Darren Randolph po raz kolejny pokazał, że jest bardzo dobrym bramkarzem. W spotkaniu na Anfield, Irlandczyk kilkukrotnie ratował West Ham od straty gola i był jednym z najlepszych graczy na boisku. W wywiadzie pomeczowym golkiper przyznał, że bardzo lubi grać na stadionie Liverpoolu.
– Zaliczyliśmy w tym sezonie dwa przyzwoite wyniki na Anfield. Zagraliśmy dwa dobre spotkania, więc bardzo lubię przyjeżdżać do Liverpoolu. Cieszę się bardzo kiedy gram. Menedżer powiedział mi na początku tygodnia, że będę grał w FA Cup jak ostatnio. Jestem po prostu szczęśliwy, że gram.
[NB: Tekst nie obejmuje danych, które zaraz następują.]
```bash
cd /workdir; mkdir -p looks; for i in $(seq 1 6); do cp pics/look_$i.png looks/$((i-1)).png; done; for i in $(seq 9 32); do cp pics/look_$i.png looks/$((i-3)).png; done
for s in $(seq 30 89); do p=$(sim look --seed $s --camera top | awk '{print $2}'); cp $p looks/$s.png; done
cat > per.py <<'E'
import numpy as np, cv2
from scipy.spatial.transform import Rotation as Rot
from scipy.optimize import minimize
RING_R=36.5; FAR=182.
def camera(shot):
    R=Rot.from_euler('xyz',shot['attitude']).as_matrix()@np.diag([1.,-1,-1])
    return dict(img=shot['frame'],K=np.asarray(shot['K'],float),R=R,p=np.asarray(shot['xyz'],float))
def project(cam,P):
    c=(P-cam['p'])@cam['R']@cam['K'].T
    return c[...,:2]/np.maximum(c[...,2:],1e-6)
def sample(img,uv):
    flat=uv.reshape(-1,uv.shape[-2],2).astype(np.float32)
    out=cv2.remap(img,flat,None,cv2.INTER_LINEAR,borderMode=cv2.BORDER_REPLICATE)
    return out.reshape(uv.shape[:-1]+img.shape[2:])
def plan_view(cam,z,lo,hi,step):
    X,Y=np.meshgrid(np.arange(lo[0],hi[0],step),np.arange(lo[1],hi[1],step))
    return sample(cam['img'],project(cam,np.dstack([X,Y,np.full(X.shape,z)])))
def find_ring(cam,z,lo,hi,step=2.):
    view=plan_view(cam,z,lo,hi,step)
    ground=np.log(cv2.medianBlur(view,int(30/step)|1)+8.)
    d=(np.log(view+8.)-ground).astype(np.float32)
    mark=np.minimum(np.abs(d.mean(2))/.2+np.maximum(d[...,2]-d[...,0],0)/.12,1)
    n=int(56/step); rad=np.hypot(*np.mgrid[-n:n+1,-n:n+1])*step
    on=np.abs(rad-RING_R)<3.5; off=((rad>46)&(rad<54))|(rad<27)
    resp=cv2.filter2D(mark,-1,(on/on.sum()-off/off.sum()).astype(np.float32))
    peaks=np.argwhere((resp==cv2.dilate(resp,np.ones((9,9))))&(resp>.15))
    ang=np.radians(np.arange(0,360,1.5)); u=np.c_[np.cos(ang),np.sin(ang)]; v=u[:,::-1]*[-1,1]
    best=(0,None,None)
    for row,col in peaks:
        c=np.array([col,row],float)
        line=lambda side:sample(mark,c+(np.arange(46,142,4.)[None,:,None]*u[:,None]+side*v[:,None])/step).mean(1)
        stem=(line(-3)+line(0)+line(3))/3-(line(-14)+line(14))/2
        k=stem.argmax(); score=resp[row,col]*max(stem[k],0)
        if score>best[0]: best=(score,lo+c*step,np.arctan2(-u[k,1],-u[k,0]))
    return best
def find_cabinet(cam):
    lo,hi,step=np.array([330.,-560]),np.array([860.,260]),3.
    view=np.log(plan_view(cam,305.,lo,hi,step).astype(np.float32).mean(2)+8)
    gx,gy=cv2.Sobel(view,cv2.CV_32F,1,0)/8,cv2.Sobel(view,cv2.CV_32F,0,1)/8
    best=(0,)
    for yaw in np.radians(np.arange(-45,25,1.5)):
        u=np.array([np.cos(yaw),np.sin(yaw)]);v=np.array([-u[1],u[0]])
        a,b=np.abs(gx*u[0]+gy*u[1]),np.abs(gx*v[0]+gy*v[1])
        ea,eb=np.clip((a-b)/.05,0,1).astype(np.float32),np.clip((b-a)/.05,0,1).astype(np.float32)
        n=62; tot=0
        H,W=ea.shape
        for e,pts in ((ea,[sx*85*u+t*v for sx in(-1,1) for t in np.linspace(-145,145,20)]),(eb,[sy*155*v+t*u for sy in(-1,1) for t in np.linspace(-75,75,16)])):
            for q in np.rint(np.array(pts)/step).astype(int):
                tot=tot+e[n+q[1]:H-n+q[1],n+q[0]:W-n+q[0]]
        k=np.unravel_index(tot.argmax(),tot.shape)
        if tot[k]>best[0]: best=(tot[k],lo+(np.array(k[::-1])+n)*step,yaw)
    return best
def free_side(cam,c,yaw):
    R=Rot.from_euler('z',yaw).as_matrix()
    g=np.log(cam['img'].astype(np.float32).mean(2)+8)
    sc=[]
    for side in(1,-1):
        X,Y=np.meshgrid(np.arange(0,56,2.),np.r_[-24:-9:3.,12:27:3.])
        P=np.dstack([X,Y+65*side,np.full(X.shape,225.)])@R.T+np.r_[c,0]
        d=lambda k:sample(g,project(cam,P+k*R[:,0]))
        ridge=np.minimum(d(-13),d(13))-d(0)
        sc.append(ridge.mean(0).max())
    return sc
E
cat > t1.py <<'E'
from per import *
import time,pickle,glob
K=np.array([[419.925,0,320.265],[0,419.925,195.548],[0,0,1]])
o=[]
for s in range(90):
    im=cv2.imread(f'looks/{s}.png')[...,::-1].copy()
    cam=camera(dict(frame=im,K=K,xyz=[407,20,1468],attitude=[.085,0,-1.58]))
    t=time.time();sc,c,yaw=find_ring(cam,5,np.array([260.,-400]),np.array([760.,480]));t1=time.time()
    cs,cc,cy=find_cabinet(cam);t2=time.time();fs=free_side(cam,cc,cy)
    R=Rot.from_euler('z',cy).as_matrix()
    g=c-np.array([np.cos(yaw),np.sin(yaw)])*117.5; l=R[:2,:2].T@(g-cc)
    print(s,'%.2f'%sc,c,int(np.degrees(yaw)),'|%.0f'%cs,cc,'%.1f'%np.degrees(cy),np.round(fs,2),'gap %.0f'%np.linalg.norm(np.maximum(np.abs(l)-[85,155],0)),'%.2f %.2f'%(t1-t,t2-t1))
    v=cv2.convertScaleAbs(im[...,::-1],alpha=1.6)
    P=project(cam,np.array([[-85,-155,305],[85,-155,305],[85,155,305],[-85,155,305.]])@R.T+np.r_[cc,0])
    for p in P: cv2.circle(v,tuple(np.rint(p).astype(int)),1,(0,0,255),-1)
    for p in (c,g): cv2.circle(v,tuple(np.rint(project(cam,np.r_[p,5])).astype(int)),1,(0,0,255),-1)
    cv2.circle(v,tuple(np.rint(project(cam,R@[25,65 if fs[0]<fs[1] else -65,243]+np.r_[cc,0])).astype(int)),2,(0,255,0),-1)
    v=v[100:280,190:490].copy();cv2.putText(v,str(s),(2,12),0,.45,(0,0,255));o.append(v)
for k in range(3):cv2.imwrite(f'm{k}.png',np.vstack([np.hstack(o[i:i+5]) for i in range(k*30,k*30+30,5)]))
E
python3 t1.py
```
Każdy mecz to wielka szansa dla mnie. Kiedy gram to muszę pokazać menedżerowi na co mnie stać. Cieszę się, że mam dobrą passę. – powiedział 28-latek
– Jesteśmy pełni zaufania do swoim możliwości przed powtórką. Jesteśmy w dobrej formie i chcemy wygrać. Takie występy budują nasze zaufanie. Wygraliśmy dwa spotkania w tym sezonie z Liverpoolem i przyjechaliśmy tutaj w sobotę, żeby wygrać. Nigdy nie jest łatwo grać na Anfield, bo oni mają świetną drużynę. Każdy kto gra na tym stadionie to chce udowodnić swoją klasę. – dodał
W kadrze na spotkanie z Liverpoolem nie znalazł się Adrian. Hiszpan przed meczem poleciał do Sewilli, ponieważ jego żona rodziła pierwsze dziecko. Młody Enzo urodził się bez żadnych komplikacji. Randolph przyznał, że był w ścisłym kontakcie z Adrianem w tych ważnych dla niego chwilach.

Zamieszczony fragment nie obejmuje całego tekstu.